V2055. MARTINA ARROYO, w.Leonard Hokanson (Pf.): Songs by Rossini, Dvorák, Schubert & Brahms; 4 Spirituals. (Germany) Hänssler 93.719, Live Performance, Schwetzinger Festepiele, 1968. - 4010276025160
“Born in Harlem, the daughter of a Puerto Rican father and an African-American mother, Ms. Arroyo made her début in 1961 in a small role, the Celestial Voice in DON CARLO. During the 1961-62 season, she proved a trouper at the company by singing various supporting roles in Wagner’s RING cycle, including the Third Norn, Woglinde the Rhinemaiden and Ortlinde the Valkyrie.
After a three-year absence, her Met breakthrough came in February 1965, when she sang her first Aïda. That October in DON CARLO she stepped way up from the Celestial Voice to Elizabeth of Valois.
In all, she would sing some 200 performances at the Met. Today, Ms. Arroyo still contributes to opera by running the Martina Arroyo Foundation, which presents young singers in thoroughly prepared and staged productions of central repertory works. She remains an inspiring role model to emerging artists.”
THE NEW YORK TIMES, 16 February, 2016
"The great soprano Martina Arroyo enjoyed an unparalleled career on the international stages of opera houses that lasted from the 1960s to the 1980s. Coming from a mixed African-American and Puerto Rican background, she was one of the early singers in the opera world to cross the racial line. Her youthful, dramatic soprano made her an ideal Verdi and Puccini heroine but she could also draw upon the dark, lyrical qualities of her voice to beautifully interpret intimate songs. In this Schwetzingen Festival recital she was at the height of her vocal abilities."

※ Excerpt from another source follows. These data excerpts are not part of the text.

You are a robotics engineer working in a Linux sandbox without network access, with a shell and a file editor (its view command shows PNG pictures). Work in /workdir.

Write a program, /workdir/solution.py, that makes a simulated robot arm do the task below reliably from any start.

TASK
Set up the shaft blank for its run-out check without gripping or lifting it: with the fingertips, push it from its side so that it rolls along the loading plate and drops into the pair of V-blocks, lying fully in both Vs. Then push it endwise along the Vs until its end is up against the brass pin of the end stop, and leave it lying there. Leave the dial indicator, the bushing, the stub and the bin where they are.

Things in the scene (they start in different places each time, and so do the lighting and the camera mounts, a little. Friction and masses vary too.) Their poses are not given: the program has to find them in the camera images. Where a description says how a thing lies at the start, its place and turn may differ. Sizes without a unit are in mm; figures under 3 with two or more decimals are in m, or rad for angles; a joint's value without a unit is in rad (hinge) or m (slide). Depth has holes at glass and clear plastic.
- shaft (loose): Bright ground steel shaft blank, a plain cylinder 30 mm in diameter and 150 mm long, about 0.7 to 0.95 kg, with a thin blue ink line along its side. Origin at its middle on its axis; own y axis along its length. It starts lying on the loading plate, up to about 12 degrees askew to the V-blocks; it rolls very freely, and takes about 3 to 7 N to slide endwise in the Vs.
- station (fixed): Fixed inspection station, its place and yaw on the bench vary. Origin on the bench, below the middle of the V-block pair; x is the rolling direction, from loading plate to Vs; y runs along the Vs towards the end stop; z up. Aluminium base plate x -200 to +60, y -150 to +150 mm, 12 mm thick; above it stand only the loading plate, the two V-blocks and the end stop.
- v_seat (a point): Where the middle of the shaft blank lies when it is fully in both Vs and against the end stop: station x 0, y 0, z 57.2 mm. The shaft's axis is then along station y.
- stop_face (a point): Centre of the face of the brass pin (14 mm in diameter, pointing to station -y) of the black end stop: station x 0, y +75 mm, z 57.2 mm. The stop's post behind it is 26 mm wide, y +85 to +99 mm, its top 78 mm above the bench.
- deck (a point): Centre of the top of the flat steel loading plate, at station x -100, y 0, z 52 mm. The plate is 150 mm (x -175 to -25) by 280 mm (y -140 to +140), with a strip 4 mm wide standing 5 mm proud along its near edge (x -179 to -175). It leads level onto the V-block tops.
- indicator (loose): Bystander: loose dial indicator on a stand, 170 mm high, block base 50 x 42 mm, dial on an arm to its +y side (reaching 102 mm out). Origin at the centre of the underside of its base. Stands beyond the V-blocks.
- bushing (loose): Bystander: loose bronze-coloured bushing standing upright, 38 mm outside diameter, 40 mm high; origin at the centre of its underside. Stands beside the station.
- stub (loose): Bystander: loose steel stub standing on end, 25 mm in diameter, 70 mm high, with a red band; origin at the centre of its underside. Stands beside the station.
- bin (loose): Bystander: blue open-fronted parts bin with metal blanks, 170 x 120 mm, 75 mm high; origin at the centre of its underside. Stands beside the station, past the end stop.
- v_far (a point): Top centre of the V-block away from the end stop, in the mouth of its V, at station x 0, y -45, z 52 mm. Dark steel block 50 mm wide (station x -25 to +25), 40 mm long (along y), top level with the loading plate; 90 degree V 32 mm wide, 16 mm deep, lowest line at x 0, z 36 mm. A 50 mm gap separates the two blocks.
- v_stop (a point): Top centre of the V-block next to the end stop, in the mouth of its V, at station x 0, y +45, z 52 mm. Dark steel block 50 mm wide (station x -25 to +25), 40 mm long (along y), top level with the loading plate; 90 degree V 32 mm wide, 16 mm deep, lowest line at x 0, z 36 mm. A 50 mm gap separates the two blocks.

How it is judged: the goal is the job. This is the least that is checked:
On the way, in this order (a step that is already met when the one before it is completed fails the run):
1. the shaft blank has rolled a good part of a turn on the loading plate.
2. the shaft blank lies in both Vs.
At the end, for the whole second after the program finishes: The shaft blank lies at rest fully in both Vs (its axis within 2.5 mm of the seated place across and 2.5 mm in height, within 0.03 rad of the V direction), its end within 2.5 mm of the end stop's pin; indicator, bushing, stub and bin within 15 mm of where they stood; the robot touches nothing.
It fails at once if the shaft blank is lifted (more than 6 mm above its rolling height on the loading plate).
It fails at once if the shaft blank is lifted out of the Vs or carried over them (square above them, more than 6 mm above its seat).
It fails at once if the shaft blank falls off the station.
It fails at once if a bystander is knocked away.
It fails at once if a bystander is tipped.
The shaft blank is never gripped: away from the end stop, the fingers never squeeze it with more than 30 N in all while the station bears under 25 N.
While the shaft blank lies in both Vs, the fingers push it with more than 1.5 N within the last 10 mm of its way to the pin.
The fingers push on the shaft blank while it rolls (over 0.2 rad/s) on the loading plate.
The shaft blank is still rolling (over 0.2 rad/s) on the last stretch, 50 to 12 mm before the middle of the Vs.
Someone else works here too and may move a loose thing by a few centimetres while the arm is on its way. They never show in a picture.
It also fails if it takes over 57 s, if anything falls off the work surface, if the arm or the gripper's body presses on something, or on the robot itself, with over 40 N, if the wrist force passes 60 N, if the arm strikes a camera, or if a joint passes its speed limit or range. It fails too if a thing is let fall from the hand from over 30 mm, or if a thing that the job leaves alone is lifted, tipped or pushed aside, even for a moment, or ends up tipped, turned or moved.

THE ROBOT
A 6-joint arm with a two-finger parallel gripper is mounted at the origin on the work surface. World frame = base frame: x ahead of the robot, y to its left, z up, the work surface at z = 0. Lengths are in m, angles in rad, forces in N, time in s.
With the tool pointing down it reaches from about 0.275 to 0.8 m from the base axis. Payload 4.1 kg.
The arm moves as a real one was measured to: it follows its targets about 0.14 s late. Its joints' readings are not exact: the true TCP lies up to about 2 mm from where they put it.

"One of the most enduring and memorable discoveries of my early opera-going years was this outstanding soprano, Martina Arroyo. Having heard her in recital, in concert and at the 'old' and the 'new' Met, in a great variety of repertoire, I can attest to her magnificence in any material she chose to sing, and that if it hadn't been for the Met's and Leontyne Price's iron grip on Aïda, Arroyo would have reigned universally supreme in this rôle. Price’s shimmering top, especially early in her career, was indeed unforgettable, but Arroyo had that as well, combined with a beautifully aligned voice and a true Verdi line. Whether it was in Verdi, Puccini, von Weber or Barber, she truly had the voice and style for it all!”